China FDA Announces Implementation Scheme to Improve the Drug Approval System

November 19, 2015
4 minutes

Following the reform of the drug and device approval system by China’s State Council in August,1 the China Food and Drug Administration (“CFDA”) has finally unveiled its implementation policies regarding improvements to the drug approval system, with the November 11, 2015 release of the Circular Concerning Several Policies on Drug Registration Review and Approval (CFDA Circular [2015] No. 230, the “No. 230 Circular”) and several draft implementation measures. These documents set the stage for the transformation of China’s drug approval system and include the following changes:

  • Piloting the Marketing Authorization Holder (“MAH”) system
    The current legal framework only permits drug manufacturers to obtain regulatory approvals and was perceived as an obstacle to innovation. R&D-based companies must commit to a substantial investment in manufacturing facilities in order to commercialize their assets. To create a more supportive regulatory framework for innovation, the Standing Committee of the National People’s Congress authorized the State Council to roll out a three-year pilot program of the MAH system in 10 provinces,2 effective as of December 1, 2015. Under the CFDA’s proposed MAH pilot program, domestic drug manufacturers, domestic R&D institutions and research personnel of Chinese nationality can obtain regulatory approvals to commercialize pharmaceuticals in principle,3 and completely outsource the actual manufacture to contract manufacturing organizations. Nevertheless, the MAH applicants must arrange for insurance or financial guarantee to cover product liabilities. 
  • Expanding the fast track approval pathway
    To date, the fast track approval pathway has been mainly available for drugs that have not been marketed anywhere in the world, or those addressing critical or unmet medical needs. The State Council has directed the CFDA to admit more types of drugs to the fast track approval pathway, including pediatric/geriatric drugs, drugs treating China-prevalent diseases, drugs sponsored by national science and technology grants, foreign innovative drugs to be manufactured locally in China, innovative drugs using advanced technology, using innovative treatment methods, or having distinctive clinical benefits, drugs manufactured at a US/EU qualified facility and under review by the USFDA/EMEA for concurrent marketing authorizations. The clinical trial applications and marketing authorizations for drugs addressing urgent clinical needs will also be accelerated. Under this condition, clinical trial applications submitted three years prior to the date of patent expiration or marketing authorization applications submitted one year prior to the date of patent expiration, will be permitted.
  • Changing the classifications for new drugs and generics
    According to the State Council’s directive, new drugs refer to those pharmaceutical products that have never been marketed anywhere in the world, or those that represent improved forms of the new drugs. Generics refer to those pharmaceutical products that are consistent with the reference drugs (or originator drugs) quality and efficacy. These definitions are very different from the current definitions under the CFDA’s Drug Registration Rules. The CFDA plans to introduce a new classification system that adopts the State Council’s definitions and will classify pharmaceutical products that have been marketed outside China but not in China as generics. 
  • Simplifying the approval process for clinical trials
    The CFDA will adopt a one-time umbrella approval procedure, rather than a phase-by-phase approval, for any new drugs’ clinical trial application. Furthermore, beginning December 1, 2015, the bioequivalent study of generic drugs will only need to undergo a recordation filing with the CFDA. In the CFDA proposed regulatory framework for the recordation filing, the applicant must obtain an EC approval and sign a clinical study agreement with the clinical site prior to filing the bioequivalent study. The CFDA will designate an information platform to record the bioequivalent study. This platform will generate a filing number once the applicant has submitted the required materials; the applicant can launch the bioequivalent study only after obtaining the filing number. If there is any change to the originally recorded bioequivalent study, the applicant must suspend the original study, enter the changes in the online recordation platform to obtain a new filing number, and only re-launch the study thereafter. 

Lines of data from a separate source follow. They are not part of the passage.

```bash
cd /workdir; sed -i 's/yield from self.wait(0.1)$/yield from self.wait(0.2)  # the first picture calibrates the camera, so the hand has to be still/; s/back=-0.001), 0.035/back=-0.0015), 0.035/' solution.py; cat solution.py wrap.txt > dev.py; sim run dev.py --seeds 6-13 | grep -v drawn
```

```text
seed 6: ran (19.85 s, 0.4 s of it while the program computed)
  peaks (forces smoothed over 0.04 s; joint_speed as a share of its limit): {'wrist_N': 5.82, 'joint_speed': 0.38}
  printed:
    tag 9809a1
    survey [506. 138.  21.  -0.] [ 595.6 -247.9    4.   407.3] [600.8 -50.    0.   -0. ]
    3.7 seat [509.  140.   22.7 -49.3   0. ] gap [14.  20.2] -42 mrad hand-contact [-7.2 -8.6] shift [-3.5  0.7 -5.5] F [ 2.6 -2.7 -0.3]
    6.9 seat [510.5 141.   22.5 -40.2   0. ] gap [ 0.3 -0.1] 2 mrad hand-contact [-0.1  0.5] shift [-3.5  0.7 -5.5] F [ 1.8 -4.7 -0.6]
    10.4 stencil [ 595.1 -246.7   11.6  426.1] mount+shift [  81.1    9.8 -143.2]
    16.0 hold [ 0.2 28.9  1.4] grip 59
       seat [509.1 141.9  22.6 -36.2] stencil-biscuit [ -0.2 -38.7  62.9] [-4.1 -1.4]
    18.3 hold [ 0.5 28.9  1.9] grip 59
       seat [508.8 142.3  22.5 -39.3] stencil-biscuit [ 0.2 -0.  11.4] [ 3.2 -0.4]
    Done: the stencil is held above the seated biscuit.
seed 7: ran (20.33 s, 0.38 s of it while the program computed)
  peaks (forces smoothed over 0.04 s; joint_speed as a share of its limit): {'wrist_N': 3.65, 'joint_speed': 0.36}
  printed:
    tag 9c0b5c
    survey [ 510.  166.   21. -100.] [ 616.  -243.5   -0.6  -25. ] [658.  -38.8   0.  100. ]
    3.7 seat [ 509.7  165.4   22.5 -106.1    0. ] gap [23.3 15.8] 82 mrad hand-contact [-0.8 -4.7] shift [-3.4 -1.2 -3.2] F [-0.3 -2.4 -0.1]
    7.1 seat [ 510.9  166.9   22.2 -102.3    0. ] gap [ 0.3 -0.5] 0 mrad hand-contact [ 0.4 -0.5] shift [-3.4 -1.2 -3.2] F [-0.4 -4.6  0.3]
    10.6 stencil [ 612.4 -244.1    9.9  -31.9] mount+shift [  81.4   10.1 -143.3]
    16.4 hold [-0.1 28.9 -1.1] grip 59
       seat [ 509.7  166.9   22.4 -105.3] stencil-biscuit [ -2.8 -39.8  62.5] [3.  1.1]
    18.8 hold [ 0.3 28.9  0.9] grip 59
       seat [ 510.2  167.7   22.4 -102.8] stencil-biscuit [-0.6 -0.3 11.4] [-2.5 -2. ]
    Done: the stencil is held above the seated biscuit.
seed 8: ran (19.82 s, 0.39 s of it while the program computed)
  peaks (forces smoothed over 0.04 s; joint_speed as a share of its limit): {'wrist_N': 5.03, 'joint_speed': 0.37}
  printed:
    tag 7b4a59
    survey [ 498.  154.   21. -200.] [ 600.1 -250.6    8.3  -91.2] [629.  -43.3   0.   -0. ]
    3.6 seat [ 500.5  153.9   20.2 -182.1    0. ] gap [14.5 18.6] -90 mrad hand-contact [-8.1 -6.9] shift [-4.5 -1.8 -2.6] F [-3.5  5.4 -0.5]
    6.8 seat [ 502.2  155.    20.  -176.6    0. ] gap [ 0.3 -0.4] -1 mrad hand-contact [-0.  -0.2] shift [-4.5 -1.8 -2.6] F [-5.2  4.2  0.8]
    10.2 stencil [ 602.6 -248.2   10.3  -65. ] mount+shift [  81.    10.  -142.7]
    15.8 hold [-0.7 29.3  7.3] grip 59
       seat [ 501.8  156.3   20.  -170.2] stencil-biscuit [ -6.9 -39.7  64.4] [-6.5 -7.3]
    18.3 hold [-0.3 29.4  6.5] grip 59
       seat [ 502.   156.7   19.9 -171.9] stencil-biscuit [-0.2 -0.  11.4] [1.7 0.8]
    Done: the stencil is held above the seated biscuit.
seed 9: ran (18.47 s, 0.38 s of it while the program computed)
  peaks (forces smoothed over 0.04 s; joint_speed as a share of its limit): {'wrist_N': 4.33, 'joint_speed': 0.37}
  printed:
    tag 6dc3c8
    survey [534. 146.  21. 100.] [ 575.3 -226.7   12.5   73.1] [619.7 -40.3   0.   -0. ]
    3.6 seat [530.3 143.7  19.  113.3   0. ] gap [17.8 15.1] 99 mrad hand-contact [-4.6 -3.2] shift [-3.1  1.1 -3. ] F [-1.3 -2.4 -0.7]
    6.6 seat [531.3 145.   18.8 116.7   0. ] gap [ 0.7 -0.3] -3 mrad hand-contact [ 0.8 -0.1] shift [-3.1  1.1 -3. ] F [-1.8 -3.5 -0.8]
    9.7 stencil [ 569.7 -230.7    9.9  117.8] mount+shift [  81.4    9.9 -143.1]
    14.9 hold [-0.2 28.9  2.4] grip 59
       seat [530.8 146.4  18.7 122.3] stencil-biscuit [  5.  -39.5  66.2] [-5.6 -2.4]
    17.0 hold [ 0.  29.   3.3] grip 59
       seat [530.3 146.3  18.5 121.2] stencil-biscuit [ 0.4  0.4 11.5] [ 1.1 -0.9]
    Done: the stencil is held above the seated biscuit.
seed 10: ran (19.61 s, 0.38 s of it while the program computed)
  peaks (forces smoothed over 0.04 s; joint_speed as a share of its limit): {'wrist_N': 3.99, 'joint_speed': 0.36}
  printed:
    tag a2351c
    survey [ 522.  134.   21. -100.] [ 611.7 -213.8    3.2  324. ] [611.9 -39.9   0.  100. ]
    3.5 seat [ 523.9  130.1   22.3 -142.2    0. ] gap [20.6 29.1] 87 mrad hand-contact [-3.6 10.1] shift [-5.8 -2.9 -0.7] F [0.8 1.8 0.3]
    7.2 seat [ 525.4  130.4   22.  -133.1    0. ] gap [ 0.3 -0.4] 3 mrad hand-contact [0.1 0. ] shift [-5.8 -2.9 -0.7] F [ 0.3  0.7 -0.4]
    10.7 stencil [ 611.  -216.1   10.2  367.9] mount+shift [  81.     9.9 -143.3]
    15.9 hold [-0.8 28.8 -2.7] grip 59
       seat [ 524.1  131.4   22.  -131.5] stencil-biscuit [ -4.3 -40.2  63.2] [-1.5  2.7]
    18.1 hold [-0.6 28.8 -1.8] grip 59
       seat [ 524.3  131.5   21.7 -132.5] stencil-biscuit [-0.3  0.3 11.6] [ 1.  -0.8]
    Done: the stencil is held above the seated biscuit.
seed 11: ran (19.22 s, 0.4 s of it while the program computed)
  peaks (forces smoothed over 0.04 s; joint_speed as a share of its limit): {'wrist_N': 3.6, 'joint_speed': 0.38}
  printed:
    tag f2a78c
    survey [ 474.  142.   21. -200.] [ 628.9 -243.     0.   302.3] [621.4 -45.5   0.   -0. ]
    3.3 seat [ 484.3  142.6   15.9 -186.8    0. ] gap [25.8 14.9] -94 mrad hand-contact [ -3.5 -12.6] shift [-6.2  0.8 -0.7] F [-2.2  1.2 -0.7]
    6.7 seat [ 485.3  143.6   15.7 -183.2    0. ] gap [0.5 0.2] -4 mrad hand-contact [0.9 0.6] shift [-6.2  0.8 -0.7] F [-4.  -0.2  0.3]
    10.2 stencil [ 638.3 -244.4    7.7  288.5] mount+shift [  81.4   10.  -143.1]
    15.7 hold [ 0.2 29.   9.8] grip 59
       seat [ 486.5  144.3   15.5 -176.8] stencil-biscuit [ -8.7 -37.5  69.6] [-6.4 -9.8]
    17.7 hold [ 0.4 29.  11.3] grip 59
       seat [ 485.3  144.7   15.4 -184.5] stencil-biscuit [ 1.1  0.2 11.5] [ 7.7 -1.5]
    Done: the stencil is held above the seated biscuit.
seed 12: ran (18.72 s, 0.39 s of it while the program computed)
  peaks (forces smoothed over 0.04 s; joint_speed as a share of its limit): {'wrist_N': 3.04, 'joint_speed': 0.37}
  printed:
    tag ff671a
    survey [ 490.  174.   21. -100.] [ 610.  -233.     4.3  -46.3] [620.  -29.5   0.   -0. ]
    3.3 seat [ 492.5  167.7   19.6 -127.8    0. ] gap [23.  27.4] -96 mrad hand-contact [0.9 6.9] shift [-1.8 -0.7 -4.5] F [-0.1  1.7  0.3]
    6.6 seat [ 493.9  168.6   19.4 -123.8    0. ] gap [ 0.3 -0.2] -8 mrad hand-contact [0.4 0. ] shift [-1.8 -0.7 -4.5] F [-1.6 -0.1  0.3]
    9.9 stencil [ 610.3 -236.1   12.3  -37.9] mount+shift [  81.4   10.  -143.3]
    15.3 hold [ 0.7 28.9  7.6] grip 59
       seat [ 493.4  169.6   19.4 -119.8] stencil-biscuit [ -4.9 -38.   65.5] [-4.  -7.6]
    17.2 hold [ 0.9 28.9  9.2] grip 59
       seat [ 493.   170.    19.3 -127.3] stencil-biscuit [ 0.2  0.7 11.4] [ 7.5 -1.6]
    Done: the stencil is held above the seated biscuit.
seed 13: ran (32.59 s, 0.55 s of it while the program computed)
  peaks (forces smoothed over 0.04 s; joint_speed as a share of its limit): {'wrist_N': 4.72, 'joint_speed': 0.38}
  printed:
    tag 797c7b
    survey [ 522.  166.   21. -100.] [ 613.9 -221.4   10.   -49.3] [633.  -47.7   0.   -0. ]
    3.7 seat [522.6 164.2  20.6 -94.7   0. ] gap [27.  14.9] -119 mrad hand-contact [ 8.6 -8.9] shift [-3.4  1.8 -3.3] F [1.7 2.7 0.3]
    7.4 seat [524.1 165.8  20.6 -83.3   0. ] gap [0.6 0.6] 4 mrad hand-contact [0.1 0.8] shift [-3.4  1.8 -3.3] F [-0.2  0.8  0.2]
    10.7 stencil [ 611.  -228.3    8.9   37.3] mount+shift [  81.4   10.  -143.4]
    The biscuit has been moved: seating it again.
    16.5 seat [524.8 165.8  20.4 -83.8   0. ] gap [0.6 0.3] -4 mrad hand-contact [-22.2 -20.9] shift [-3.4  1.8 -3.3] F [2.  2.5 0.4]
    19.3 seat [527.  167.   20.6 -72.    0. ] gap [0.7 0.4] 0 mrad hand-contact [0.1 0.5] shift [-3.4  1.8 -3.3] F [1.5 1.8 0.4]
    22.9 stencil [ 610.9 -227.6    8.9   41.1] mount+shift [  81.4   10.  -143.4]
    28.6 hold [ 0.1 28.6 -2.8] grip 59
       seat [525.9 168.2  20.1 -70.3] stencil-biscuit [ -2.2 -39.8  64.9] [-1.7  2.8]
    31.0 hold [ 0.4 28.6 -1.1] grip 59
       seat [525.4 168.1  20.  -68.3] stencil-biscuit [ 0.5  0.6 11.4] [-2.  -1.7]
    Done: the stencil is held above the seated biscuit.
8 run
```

These initiatives illustrate the Chinese government’s clear determination to stimulate innovation and reduce time to market for new drugs. Pharmaceutical companies should adapt their business model to the new regulatory landscape, for example, by exploring early-phase concurrent drug development opportunities for innovative drugs in and outside China, refining the product portfolio to reflect disease demographics and public health priorities in China, revisiting the marketing authorization holder designation for innovative drugs, and leveraging regulatory flexibilities to acquire or spin off assets. Furthermore, foreign pharmaceutical manufacturers should look into the feasibility of localizing the research, development and/or manufacturing of their innovative assets in China, as the degree of localization may also affect time-to-market under the new drug approval system. 

If you would like to discuss the foregoing or any other related matter, please contact Katherine Wang or your usual Ropes & Gray advisor. 

1See our alert dated August 21, 2015.
2Beijing City, Tianjin City, Hebei Province, Shanghai City, Jiangsu Province, Zhejiang Province, Fujian Province, Shandong Province, Guangdong Province, and Sichuan Province.
3Narcotic, psychopathic, toxic, radioactive, a biological prophylactic, or blood products will be excluded from this pilot program.